Saturday 3 October 2015

3. Oktober 1990

Today we are celebrating the 25th anniversary of the successful unification of East and West Germany!



For the first quarter-century of my life, East Germany was behind bars, behind the Iron Curtain. We had no relatives in the east, but my parents had friends - "pen-pals" in befriended church parishes - that we supported with parcels for christmas. I remember that the wish-lists usually contained "real" coffee. But as mail was always opened and searched at the border, the coffee often did not reach its destination but possibly made a border patrol family happy. One year, the wish list that arrived before christmas  mentioned an "Engelsfigur". We were not sure whether sending an angel - a sculpture of an angel made from wood - to the atheist east was allowed but it was a wish so we dutifully packed and sent it unlabeled. In the letter of thanks after christmas, we heard that the angel had reached its destination but with a newly attached label, it had been reclassified by customs as "year-end-object"  (Jahresendfigur)!  

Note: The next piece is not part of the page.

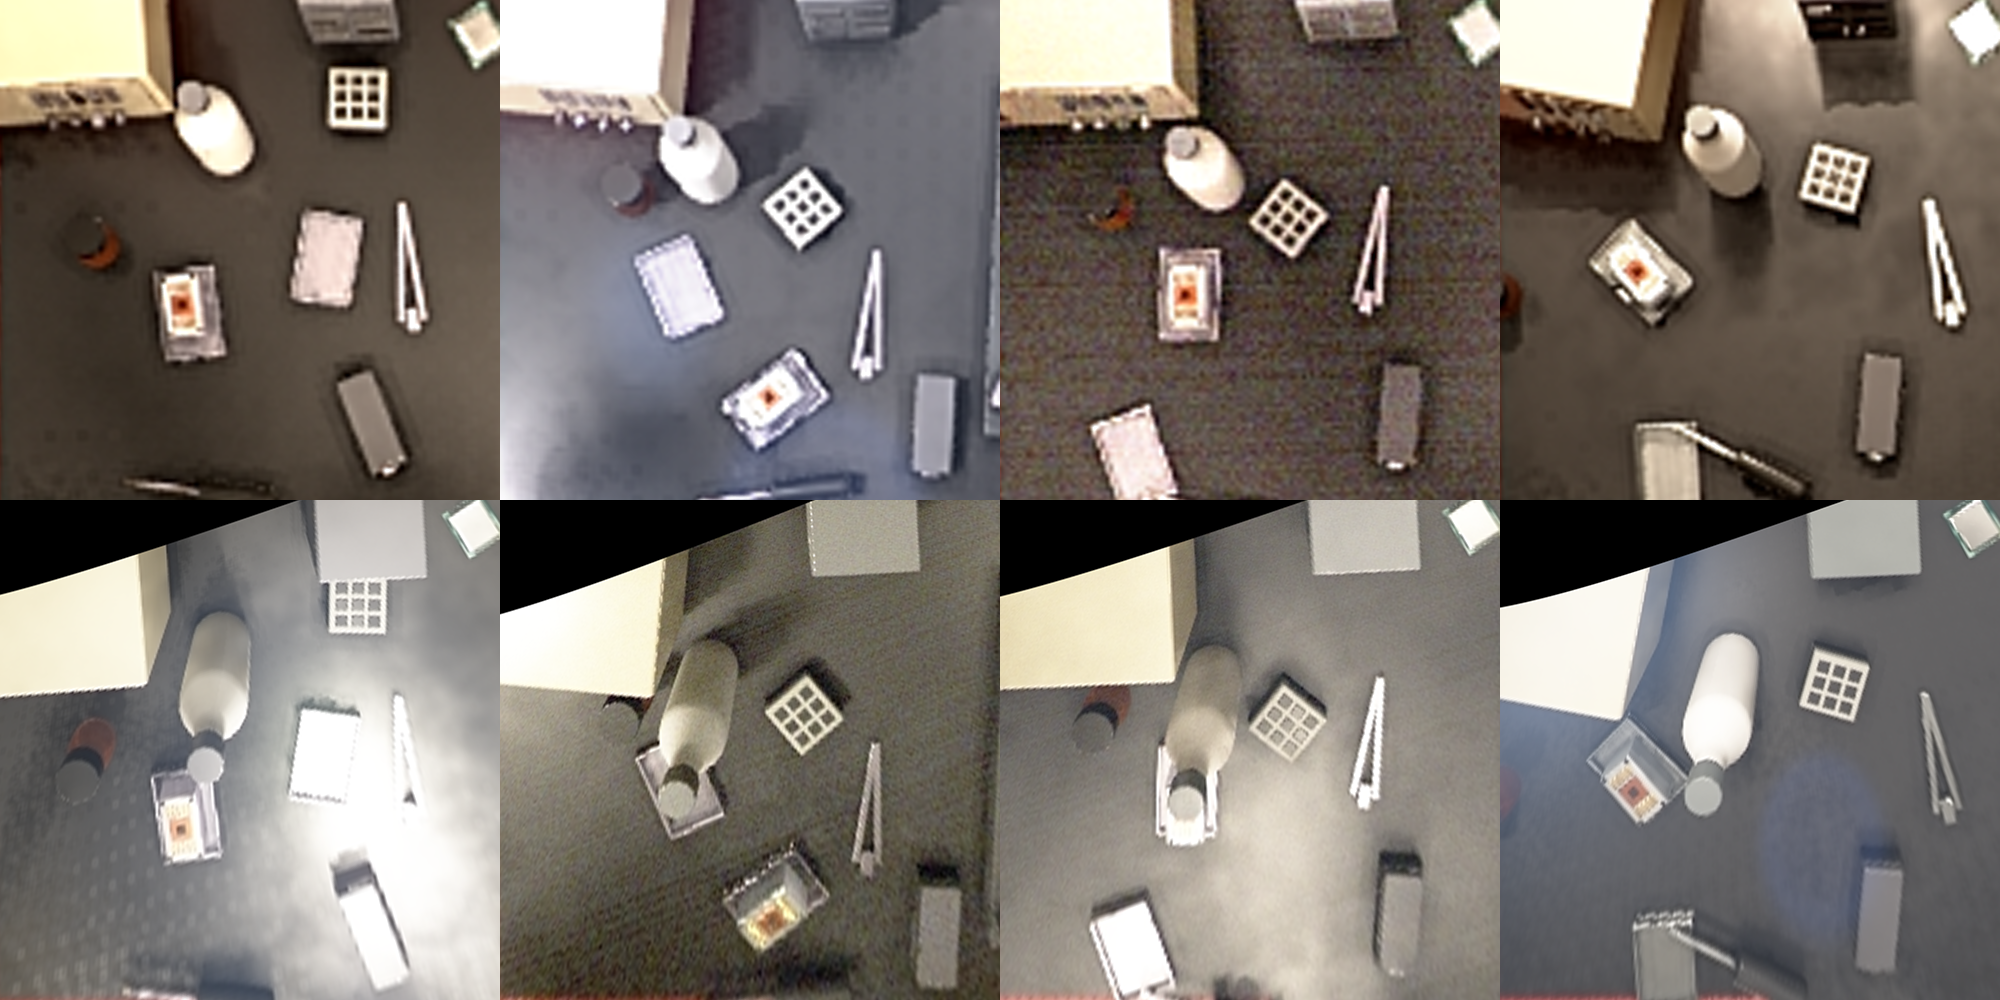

So, for us children growing up in West-Germany, East Germany seemed unreal, fallen off this world, far far away, much more distant than England or France, not in locality but in time,  and with none of the attractions of distant places, an old-fashioned, lost country from centuries ago, forgotten in history and read about in books only in the context of the aftermath of the second world war. The east was associated with a forbidden forgotten area, its politicians utterly boring, and with a strange dialect of speech that was only heard in old films.



Pictures from No-Man's-Land,  crossing the Zonengrenze when I visited Russia in 1980.




After the fall of the Iron Curtain, the first person I met, who spoke that old dialect that I had so far only associated with famous but out-of-fashion German actors from the 1930s, was a cashier at the local supermarket in Königstein, where we had moved in August 1990, upon our return to Germany from graduate studies in the US. She had been one of the early immi-emigrants from Leipzig, Sachsen, had been working in our new home town for a couple of months already, and by then was used to being stared at and asked questions, and luckily took it in stride. 

This is 25 years ago now - a whole generation has grown up in the east of Germany to whom "East Germany" and the GDR are history only. Many of our friends have "inter-German" marriages, as every family has their own stories, and no one asks about it any more. 




Naumburg /Saale, Sachsen-Anhalt


The Oderbruch at Schloss Neuhardenberg, Brandenburg

Last year we bought a flat in the historic part of Berlin-Mitte, which used to be the Soviet sector. From there, we hope to finally explore more of the Brandenburg area and northern parts of our country, towards the Baltic sea and the east that we so far only know from literature and poetry.